Perhaps it was his imagination, but Hyde thought he saw the commander’s face pale as he reluctantly climbed out and was clearly ordered to stand in full view on the tank’s engine deck.

‘Wouldn’t Clarence enjoy a target like that.’ Hyde could imagine the quick precision with which their sniper would have eliminated both men. He would hardly have needed to move to shift the graticle from his first victim to his second.

‘If he could be patient he would only have needed to fire once.’ With her sharp eyes Andrea could see almost as clearly what was happening as the NCO with his aided vision. ‘Watch for a moment and you will see what I mean.’

The tank man appeared to be working himself to a frenzy, making extravagant gestures with the pistol. Suddenly the APCs commander crumpled onto the deck of his machine.

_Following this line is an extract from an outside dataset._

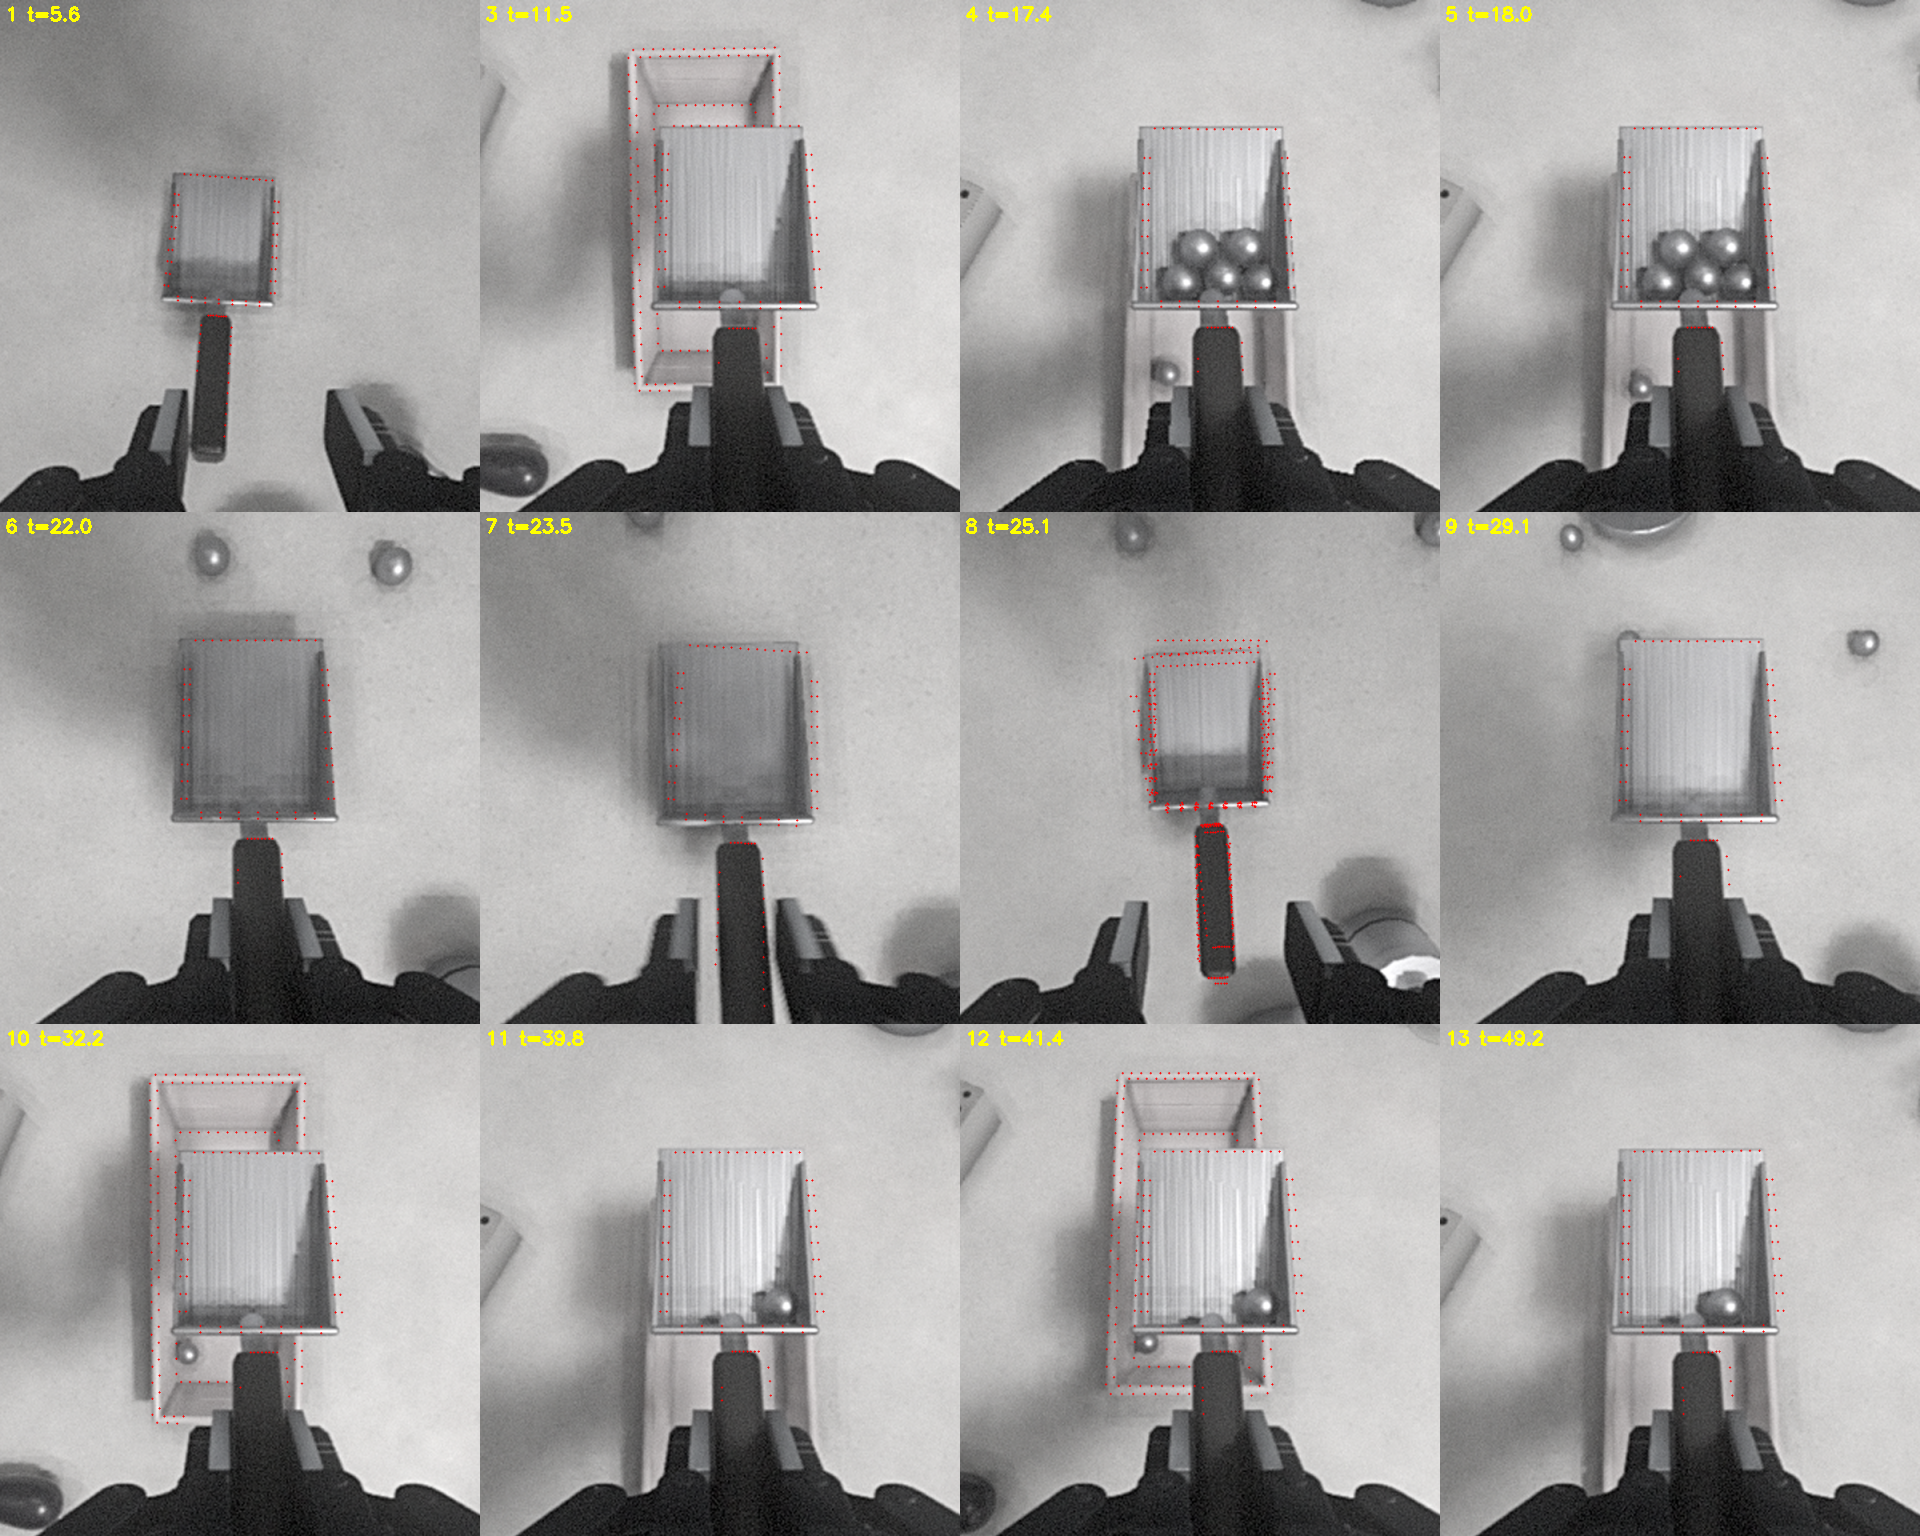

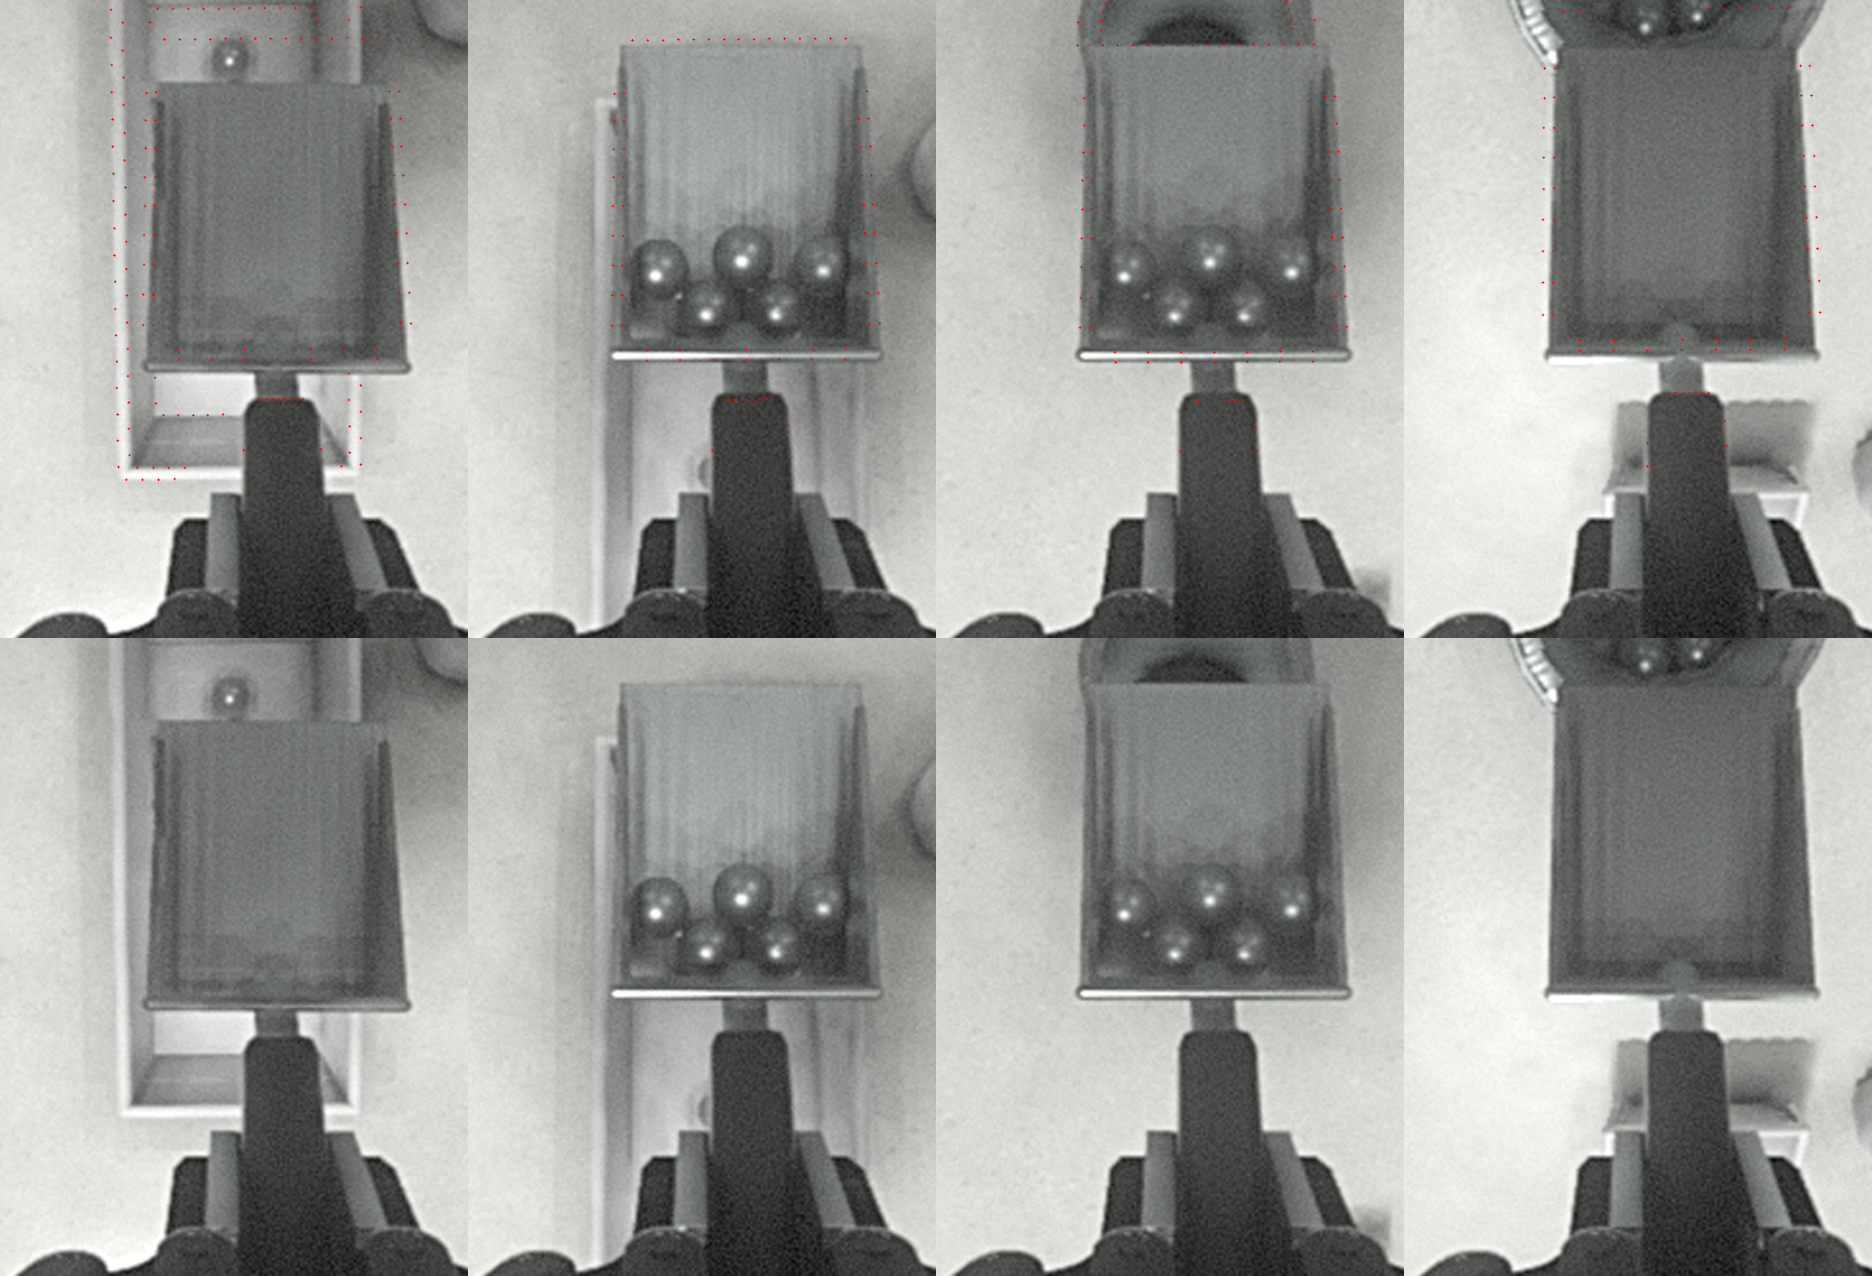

‘Oh jeez, will you look at that.’ Ripper heard the faint report of the shot. ‘What the hell can we expect from them if they do that to their own?’

TWELVE

‘The Reds can jam us for all they’re worth, use any electronic countermeasures that take their fancy. It won’t make the slightest difference. We’ll still hack them down as fast as they appear.’

Revell tried not to appear so, but he was sceptical of the claims made by the lieutenant in charge of the Rapier battery.

‘Come on, I’ll show you.’ From a corner of the main barn, Lieutenant Sutton pointed out the dispositions of his men and equipment. ‘I hate to disappoint you but I should tell you we don’t have a battery here, nothing like it, just part of two detachments.

‘Actually just two launchers, but God knows how many reloads. But we also scrounged a towed Vulcan system from that marvellous Aladdin’s cave down there. That’s over by those old hayricks. One of the launchers is by the tractor shed and the other at the edge of that little copse higher up the hill.’